Their contracts included deferred bonuses — payable after several years, or essentially when the pair retired — that used some hard-to-follow formulas, Blakesley said. When UTA accountants calculated their worth, he said, "I about fell out of my chair."

Allegra's "performance incentive" bonus of $375,000 was for "completion of the 2015 program of projects [to expand TRAX and FrontRunner lines] on time and under budget," Blakesley said. "To the extent you can find any comfort in a figure like this, that was a task that required real work and real effort over a sustained period of time."

The bigger bonus for Jones was based on much less, he said.

"Bruce's was for selecting five transit-oriented-development projects — not completing them — picking them," Blakesley said.

Such projects aim to develop offices, apartments and retail around rail stations to attract more transit ridership, and UTA has sought development partners to use land it owns.

"Many of those contracts have been the source of other problems," Blakesley said, "as we have learned through the [legislative] audit, the federal investigation and our own efforts to try to get a handle on what all those things have meant."

The audit, for example, criticized several sweetheart deals with developers and said many deals may never have brought any return to the agency for its investment.

After UTA subsequently reviewed contracts for the 12 such projects it had in the works, Blakesley said the agency attempted to cancel or get out of all of them — but five had proceeded too far or had legal complications that prevented cancellation.

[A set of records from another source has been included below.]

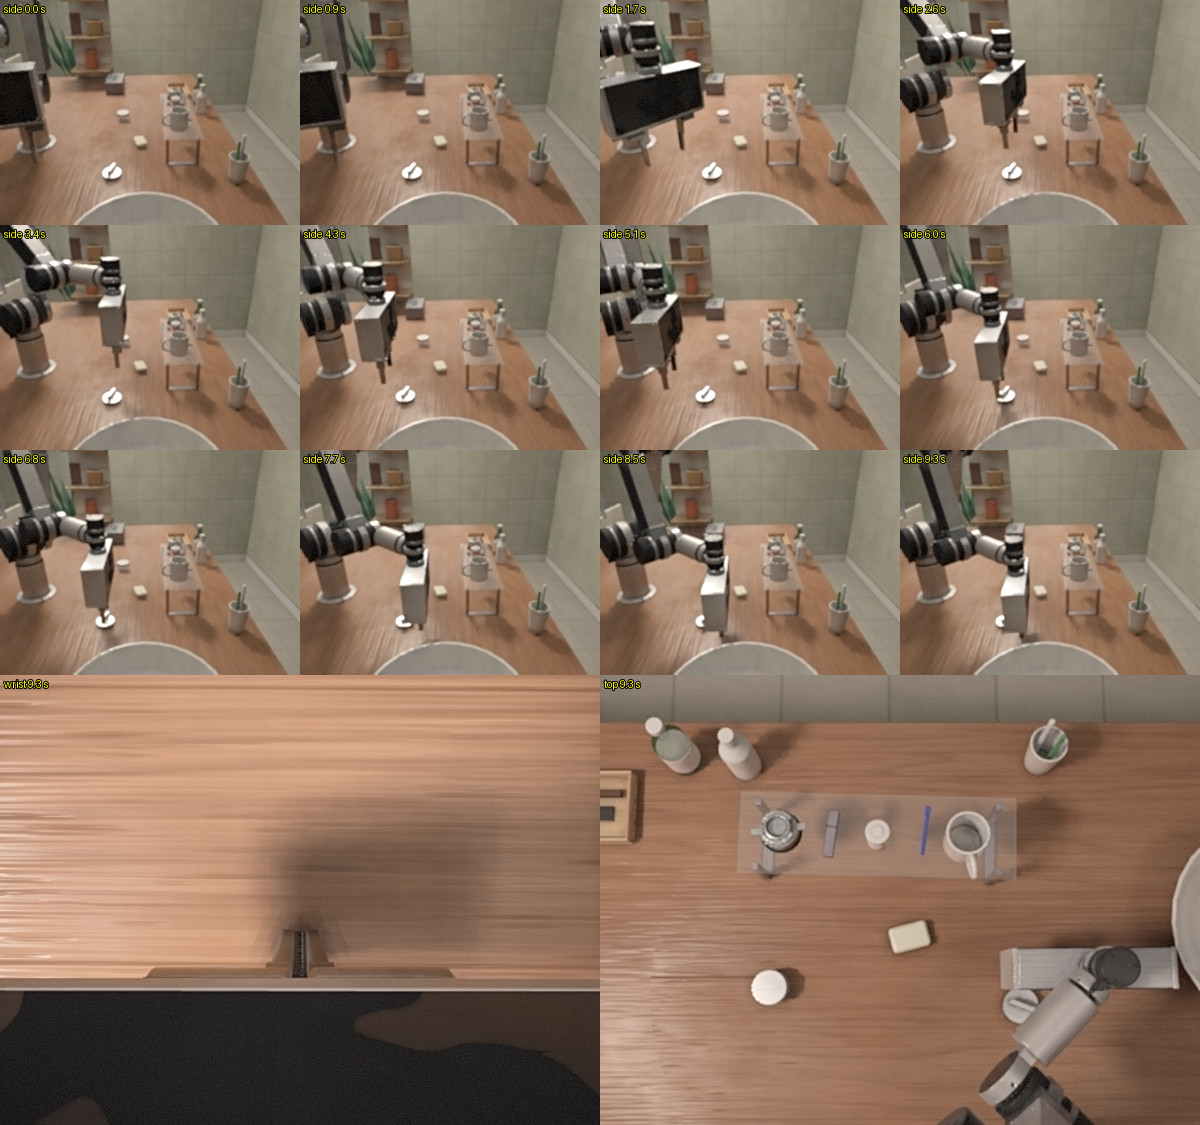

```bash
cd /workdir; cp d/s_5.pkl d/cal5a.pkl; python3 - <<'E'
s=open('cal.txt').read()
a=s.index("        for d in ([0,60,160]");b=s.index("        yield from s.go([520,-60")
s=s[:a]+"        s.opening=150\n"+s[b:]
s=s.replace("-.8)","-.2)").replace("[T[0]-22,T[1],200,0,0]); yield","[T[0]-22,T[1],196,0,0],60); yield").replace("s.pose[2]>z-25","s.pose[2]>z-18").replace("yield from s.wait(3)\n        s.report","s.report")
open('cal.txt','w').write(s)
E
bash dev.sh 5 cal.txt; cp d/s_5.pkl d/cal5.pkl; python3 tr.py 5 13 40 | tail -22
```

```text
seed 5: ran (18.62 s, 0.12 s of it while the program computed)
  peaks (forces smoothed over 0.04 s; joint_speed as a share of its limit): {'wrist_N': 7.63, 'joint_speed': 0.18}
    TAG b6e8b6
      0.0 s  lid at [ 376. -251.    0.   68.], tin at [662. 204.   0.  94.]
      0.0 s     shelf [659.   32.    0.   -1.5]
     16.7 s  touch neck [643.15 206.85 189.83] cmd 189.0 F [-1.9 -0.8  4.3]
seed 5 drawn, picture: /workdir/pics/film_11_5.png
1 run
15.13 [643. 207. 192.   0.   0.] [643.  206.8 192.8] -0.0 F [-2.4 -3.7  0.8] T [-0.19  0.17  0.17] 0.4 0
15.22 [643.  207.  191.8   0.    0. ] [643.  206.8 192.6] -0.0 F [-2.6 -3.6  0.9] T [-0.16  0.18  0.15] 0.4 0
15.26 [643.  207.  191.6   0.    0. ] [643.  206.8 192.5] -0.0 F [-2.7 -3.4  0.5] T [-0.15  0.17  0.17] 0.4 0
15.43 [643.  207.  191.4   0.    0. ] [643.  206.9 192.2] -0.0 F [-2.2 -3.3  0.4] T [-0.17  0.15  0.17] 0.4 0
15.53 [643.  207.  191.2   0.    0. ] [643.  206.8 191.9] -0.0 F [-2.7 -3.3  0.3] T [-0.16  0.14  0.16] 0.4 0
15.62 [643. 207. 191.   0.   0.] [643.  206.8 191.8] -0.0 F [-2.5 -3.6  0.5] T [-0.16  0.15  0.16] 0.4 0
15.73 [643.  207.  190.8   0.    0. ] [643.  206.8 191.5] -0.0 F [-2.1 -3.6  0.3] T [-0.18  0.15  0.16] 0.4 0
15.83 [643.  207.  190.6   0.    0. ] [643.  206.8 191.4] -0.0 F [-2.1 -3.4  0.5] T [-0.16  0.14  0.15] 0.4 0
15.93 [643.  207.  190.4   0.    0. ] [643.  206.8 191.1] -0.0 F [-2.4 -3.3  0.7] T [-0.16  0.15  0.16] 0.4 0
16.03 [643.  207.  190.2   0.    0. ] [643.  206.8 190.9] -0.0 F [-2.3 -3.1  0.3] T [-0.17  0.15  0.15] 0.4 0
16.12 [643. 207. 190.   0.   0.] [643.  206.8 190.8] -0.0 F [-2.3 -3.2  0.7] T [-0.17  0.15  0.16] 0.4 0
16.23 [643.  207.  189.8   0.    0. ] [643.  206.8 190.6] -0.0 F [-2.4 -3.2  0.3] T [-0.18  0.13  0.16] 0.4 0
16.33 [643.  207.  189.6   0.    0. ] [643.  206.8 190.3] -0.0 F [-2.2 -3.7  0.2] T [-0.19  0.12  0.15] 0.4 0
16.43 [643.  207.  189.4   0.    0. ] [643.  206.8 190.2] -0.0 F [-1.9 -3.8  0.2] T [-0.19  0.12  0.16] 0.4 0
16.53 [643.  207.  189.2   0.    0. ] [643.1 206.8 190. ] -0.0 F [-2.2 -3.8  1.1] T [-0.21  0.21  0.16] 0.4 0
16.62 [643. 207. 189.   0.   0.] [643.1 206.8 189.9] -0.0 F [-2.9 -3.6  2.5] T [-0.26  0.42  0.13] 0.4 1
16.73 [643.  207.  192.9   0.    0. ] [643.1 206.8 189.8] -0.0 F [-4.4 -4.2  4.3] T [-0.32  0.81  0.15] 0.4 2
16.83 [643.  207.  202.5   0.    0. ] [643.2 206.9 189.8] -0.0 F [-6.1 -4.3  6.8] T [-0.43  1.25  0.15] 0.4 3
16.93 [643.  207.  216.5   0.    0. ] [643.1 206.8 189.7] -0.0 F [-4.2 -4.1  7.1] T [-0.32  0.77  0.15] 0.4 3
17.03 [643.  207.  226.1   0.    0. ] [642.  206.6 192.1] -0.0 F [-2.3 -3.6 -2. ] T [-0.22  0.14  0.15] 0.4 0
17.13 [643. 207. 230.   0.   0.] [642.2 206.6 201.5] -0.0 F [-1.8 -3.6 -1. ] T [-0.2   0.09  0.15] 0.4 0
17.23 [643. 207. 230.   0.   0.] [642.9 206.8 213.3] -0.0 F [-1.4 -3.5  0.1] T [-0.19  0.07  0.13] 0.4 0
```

Jones disputes Blakesley's descriptions. He said it is "a misconception that the bonus was for naming five projects. It's far more comprehensive than that."

He said it involved long negotiations with city officials, the UTA board, developers, lenders and engineers — and "hundreds and hundreds of hours of meetings with all those people and developing site plans and financial plans" before the board itself approved the five projects.

Jones said the deferred bonus was also structured to increase in value over time to encourage his longevity "for a period of time to allow those projects to come to fruition."

Blakesley said he found that Jones' contract also included a clause to give him two years' worth of credit for every year worked toward retirement benefits. He said he found UTA would need to pay an extra $242,929 to fund that.